VAT-inclusive turnover £48,000. FRS owed: £48,000 × 16.5% = £7,920. Standard scheme (assume £800 input VAT): £8,000 − £800 = £7,200. Standard scheme is £720 better. Stay on standard.
Trade rate: Computer and IT consultancy — 14.5%, first-year 13.5%.
But same LCB problem — pure-service business, no relevant goods. Forced to 16.5%.
VAT-inclusive turnover £72,000. FRS owed: £72,000 × 16.5% = £11,880. Standard scheme (£1,500 input VAT): £12,000 − £1,500 = £10,500. Standard is £1,380 better.
Trade rate: Hairdressing — 13% (not in year 1 any more, so no discount).
Buys ~£3,000/year of shampoo, dyes, brushes — physical goods, more than 2% of turnover. Passes the LCB test; stays on 13%.
VAT-inclusive turnover £48,000. FRS owed: £48,000 × 13% = £6,240. Standard scheme (£500 input VAT on £3,000 of goods + £200 on services): £8,000 − £700 = £7,300. FRS is £1,060 better. Worth it.
Trade rate: Management consultancy — 14%, year-1 discount: 13%.
Pure service — LCB applies, forced to 16.5%. (First-year discount only applies to the trade rate, not the LCB rate.)
VAT-inclusive turnover £120,000. FRS owed: £120,000 × 16.5% = £19,800. Standard scheme (£2,500 input VAT): £20,000 − £2,500 = £17,500. Standard saves £2,300.

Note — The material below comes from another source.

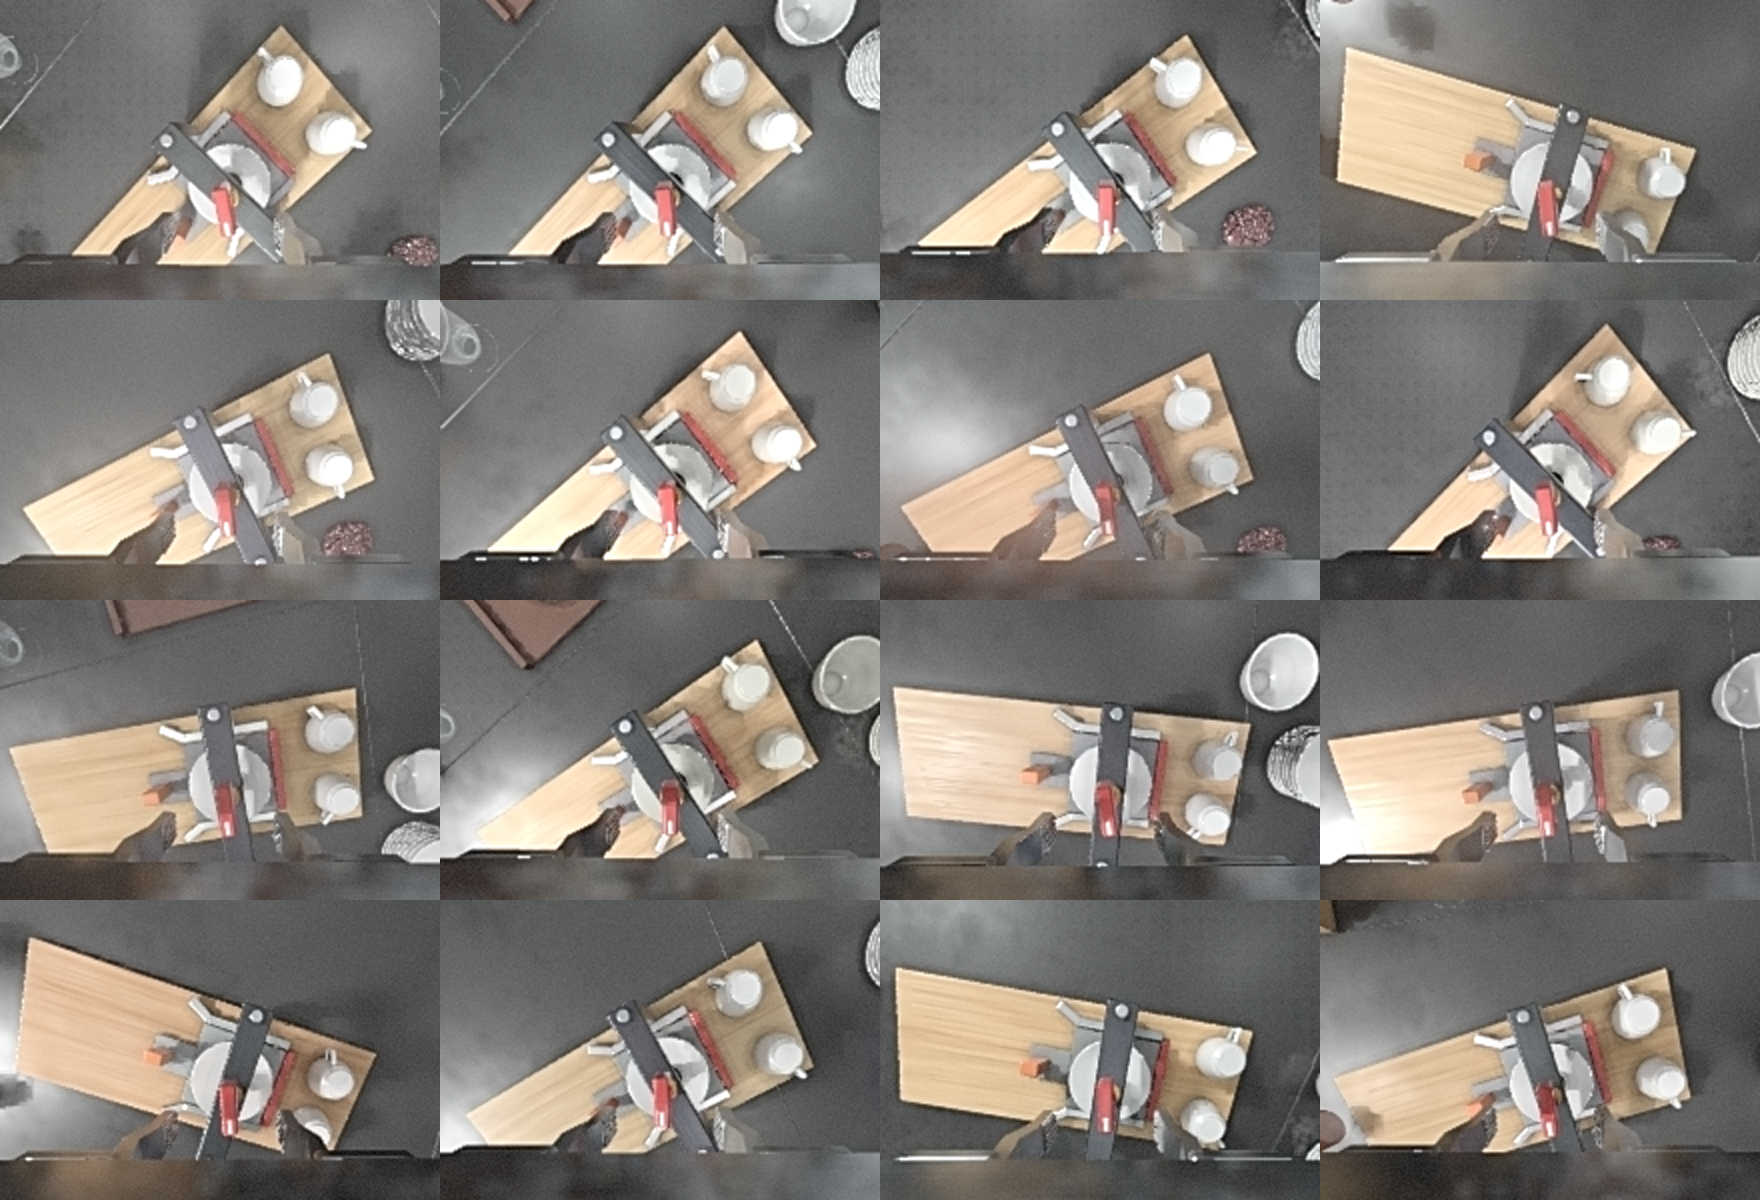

Any VAT-registered business with annual VAT-exclusive turnover of £150,000 or less. You can apply to join when you register for VAT, or any time after. You must leave the scheme once your VAT-inclusive turnover exceeds £230,000 in a 12-month period.
Physical goods used exclusively for your business — stationery, materials, consumables, stock for resale. Excluded: services (software subscriptions, professional fees, training, rent, utilities), capital expenditure (laptops, phones, vehicles), motor running costs, food and drink consumed by you or your staff, goods given away free, and goods you intend to lease or hire out. This narrow definition is why almost all pure-service businesses fail the LCB test.

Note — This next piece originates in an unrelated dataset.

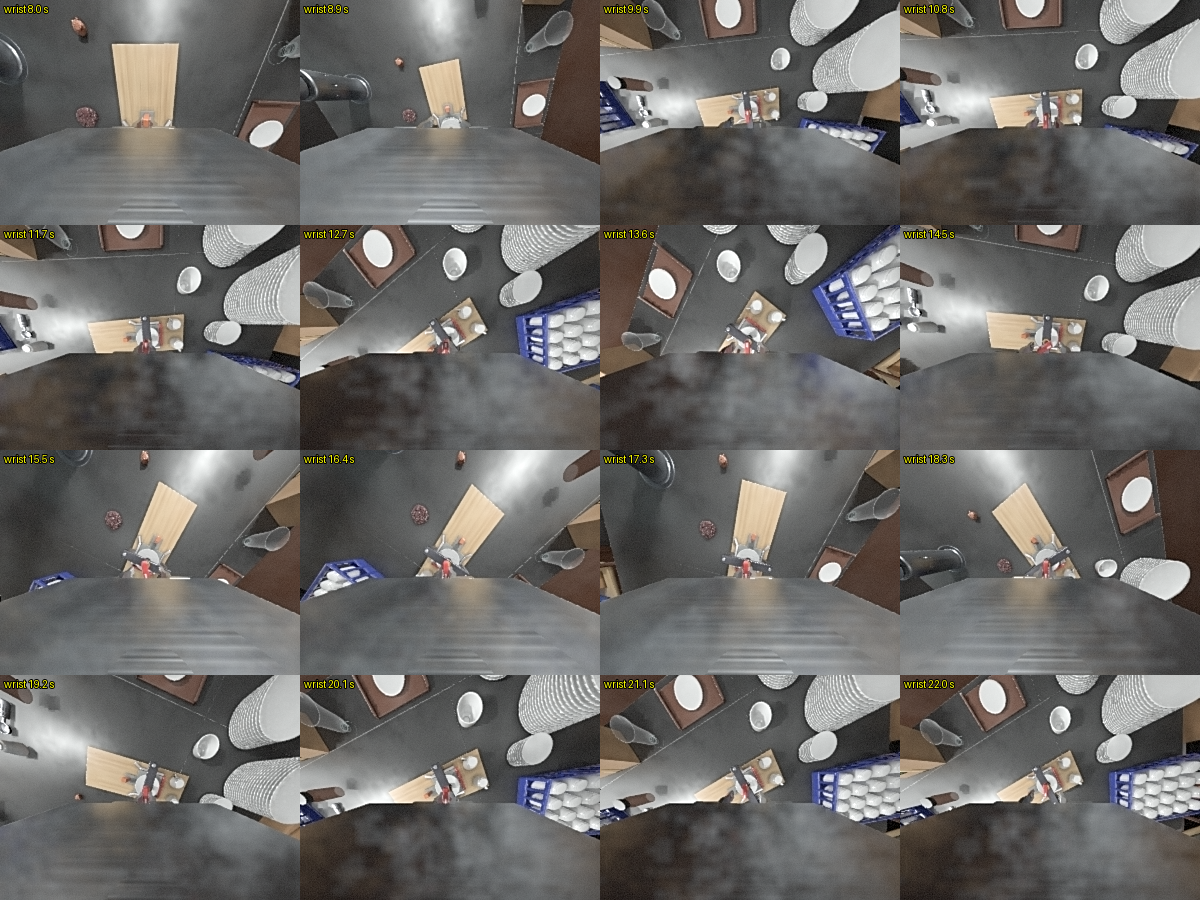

You can reclaim input VAT on capital expenditure goods costing £2,000 or more (VAT-inclusive), in a single purchase, on goods that will be used in your business for several years. So a £2,500 laptop yes; ten £200 monitors no. You can't reclaim VAT on services or revenue expenditure under any circumstances.
The LCB test applies per VAT return period, so you can shift in and out of LCB status quarter by quarter. If you genuinely start buying enough goods to clear the 2% / £1,000 threshold in a quarter, you use your trade rate for that quarter. Most freelancers won't move in and out — they're either consistently a Limited Cost Business or consistently not.
No — the 1% discount is a reduction to your trade rate. If you're forced onto the 16.5% LCB rate, the discount doesn't apply. You pay 16.5% from day one.
You can leave at any time by writing to HMRC; the change takes effect from the start of the next VAT period. You must leave if your VAT-inclusive turnover exceeds £230,000 in a 12-month period, or if HMRC believes you're not entitled to remain. Once you've left, you can't rejoin for 12 months.
Rarely. The 16.5% LCB rate killed the FRS as a tax-saving strategy for service-only contractors. It still works well for trades with genuine goods spend (hairdressers, mechanics, caterers, retailers, manufacturers, builders) where the trade rate is comfortably below what they'd pay on a standard input/output calculation. For consultants, designers, writers, developers and similar service freelancers — almost always stay on standard.
Different things. The Flat Rate Scheme changes how you calculate VAT. The Annual Accounting Scheme changes when you submit it — once a year instead of quarterly, with interim payments. You can combine the two if you want.
Calculator uses HMRC-published flat rate percentages and the Limited Cost Business test (Notice 733). For your actual VAT scheme decision, run the numbers across at least a full year and consider input VAT timing, capital expenditure plans, and the practical admin burden. Not personal tax advice — for complex situations consult a qualified accountant.